Doug Stoddard, who works at a computer job in Boston, doesn't need government reports to tell him about rising prices. He's seen them in numerous bills over the past year.
"Rent went up. Cable went up. My gym membership went up," he says.
His subway pass rose from $44 to $59 a month. And he's noticed higher prices for gasoline and groceries.
Mr. Stoddard figures that all this has outstripped the change in his income. Higher health-insurance costs alone ate up most of his last raise, he says.
Millions Americans face a similar touch-and-go battle to keep up with rising prices.
In the past two months, average weekly earnings have fallen in real terms (adjusted for inflation). That marks a reversal from last fall when, thanks to a dip in energy prices, real incomes were enjoying sturdy gains.
Consumers are being buffeted from several directions. The resurgence of inflation comes even as homeowners face a dip in property values and as the stock market has sagged from a recent peak. All this dragged consumer confidence down a notch in an index released Friday by the University of Michigan.
These economic crosswinds also pose a challenge for Federal Reserve policymakers. At a meeting Tuesday and Wednesday, they will weigh the risks to the economy – whether the threat of inflation is greater than the opposing forces that could cause an economic slowdown.
Many investors have been anticipating that the Fed will cut its short-term interest rate later this spring. That would help ensure that the housing downturn doesn't push the nation into a recession.
To pave the way for such a move, the Fed could first announce a "neutral" policy stance, rather than its current inflation-fighting bias toward raising interest rates.
But the latest news on consumer prices is dimming hopes for both the tonal shift and a subsequent interest-rate cut.
Not everyone has given up on the possibility of some easing by the Fed. But it now looks less imminent.
"The Fed will be on hold for the balance of this year," predicts Carl Tannenbaum, chief economist at LaSalle Bank in Chicago. He says surveys of wholesale and retail prices "are suggesting that inflation is not entirely under control."
In fact, the Labor Department's consumer price index on Friday showed price momentum in a wide range of goods. Food, clothing, shelter, medical care, energy, and airline tickets all posted sizable gains in February.
Some of the recent price changes may represent one-time shocks. Beef prices are reacting, in part, to a devastating storm that buried cattle country in snow. The higher costs for fresh vegetables and fruits such as oranges can be attributed in part to bad weather. Oil and gasoline prices have gone up and down based on forecasts for demand, production quotas set by OPEC nations, and glitches at refineries.
But if the Fed doesn't need to worry about any one price, it does have the task of watching the overall price level. A loose monetary policy can allow a broader cycle of price hikes in the economy, damaging consumer and investor confidence. Such a spiral, once started, can be hard to stop.

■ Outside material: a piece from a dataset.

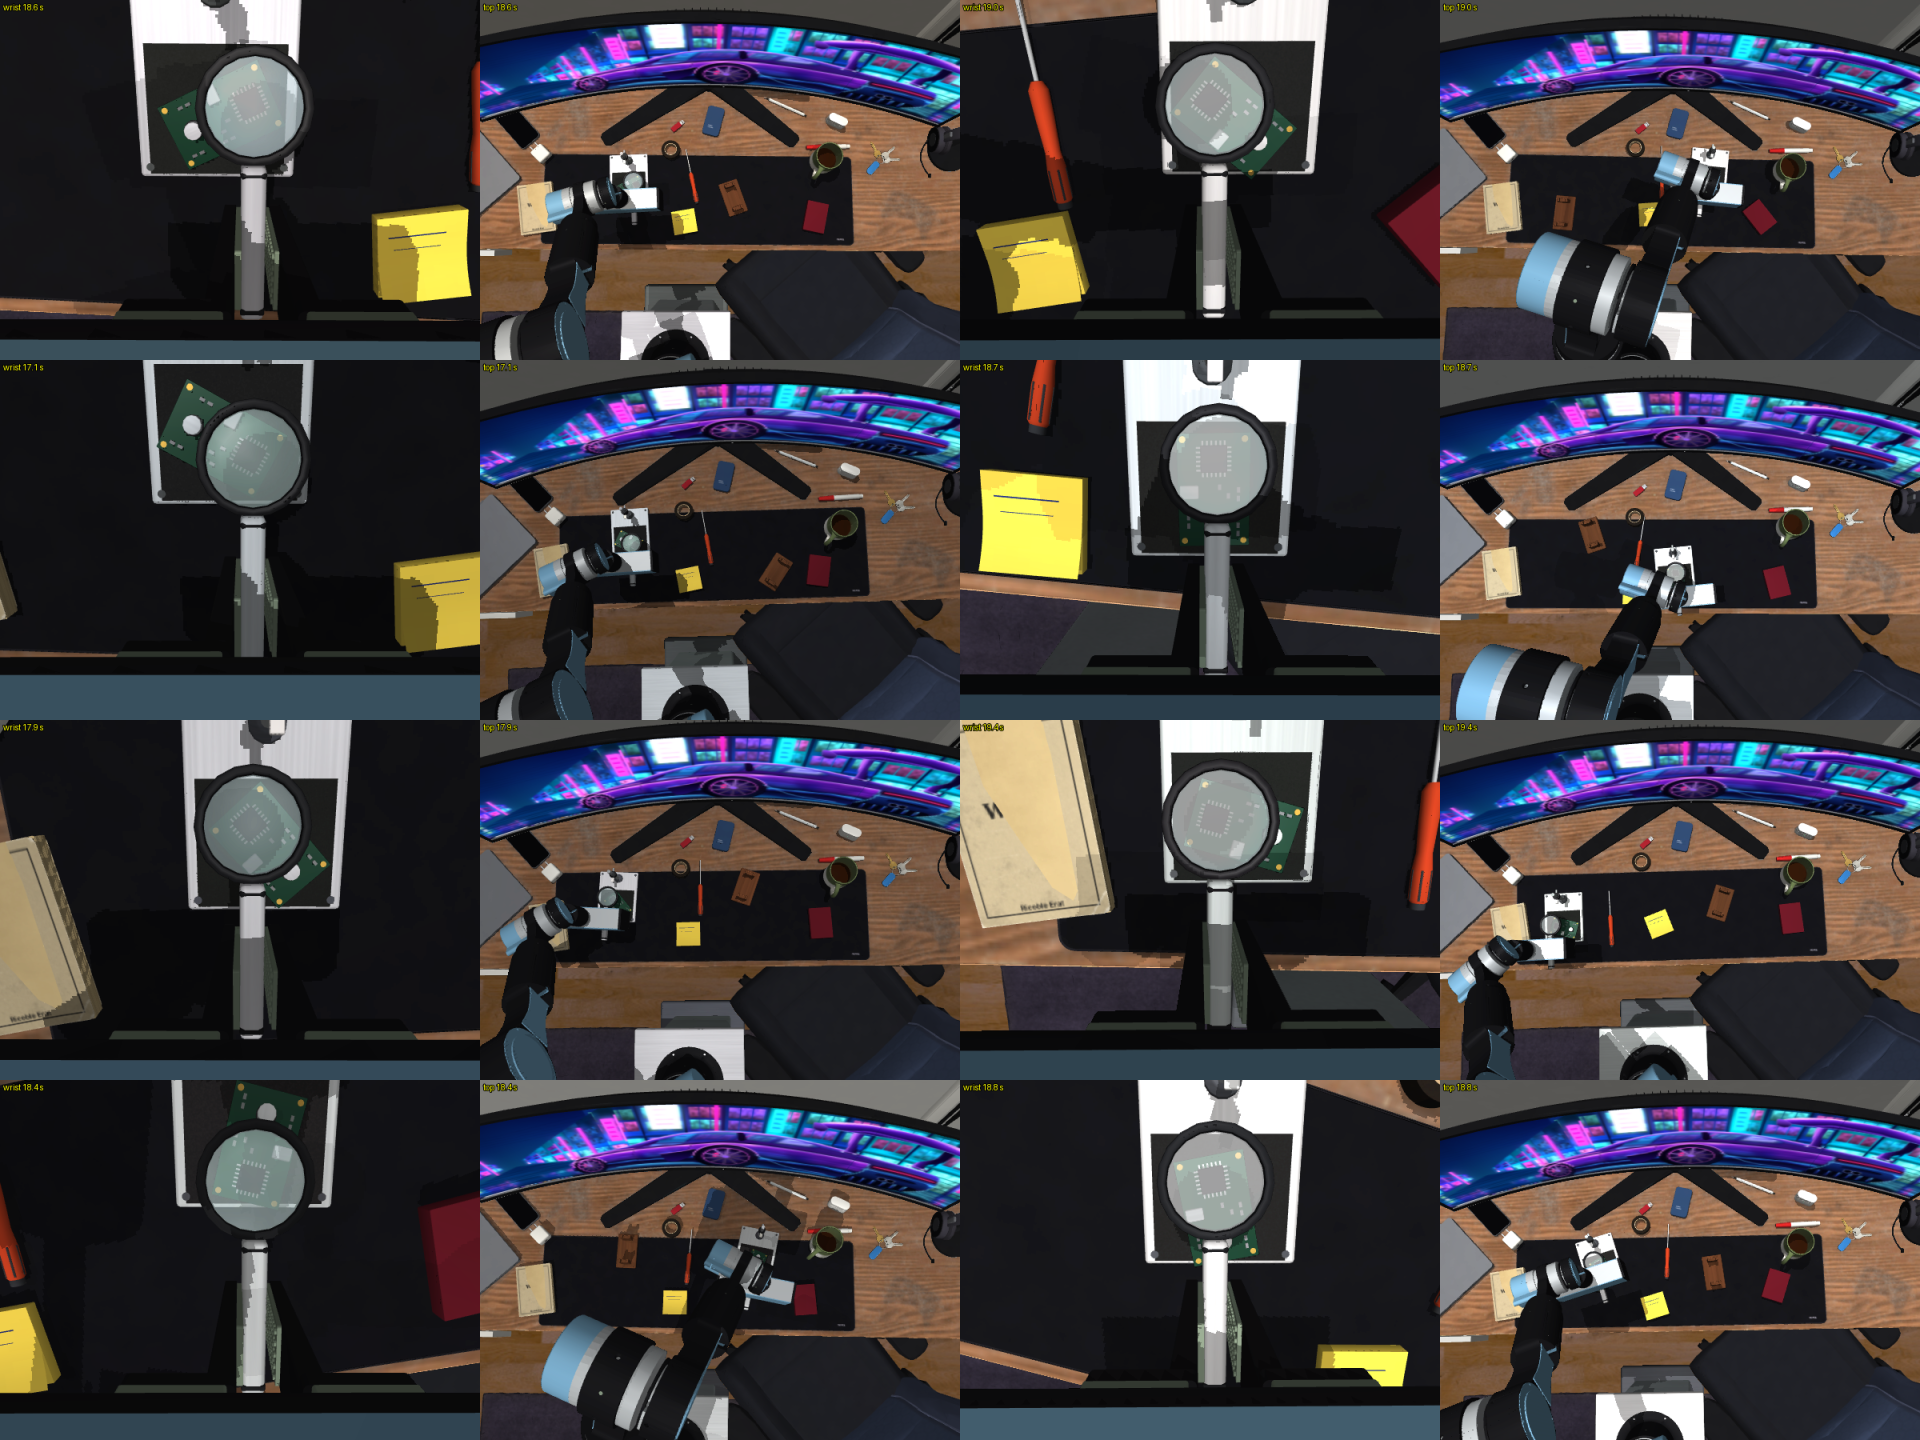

The Fed wants "to maintain a healthy investment environment where investors are not seeing their ... returns eaten by rising prices," says Mr. Tannenbaum. That stability helps businesses create jobs and boost productivity, allowing workers' real income to rise.
Some economists say a cooling economy will help to tame inflation. Prices have been falling, in fact, for cars, computer equipment, and other categories that respond to cyclical swings by consumers.
Other analysts are skeptical that the economy is slowing down. Mr. Darda expects both output and inflation to show surprising strength.
"I think we're going to end the year with core inflation much closer to 3 than to 2.5" percent, compared with 12 months before, Darda says. The Fed may not act soon, but "the next move is probably a tightening."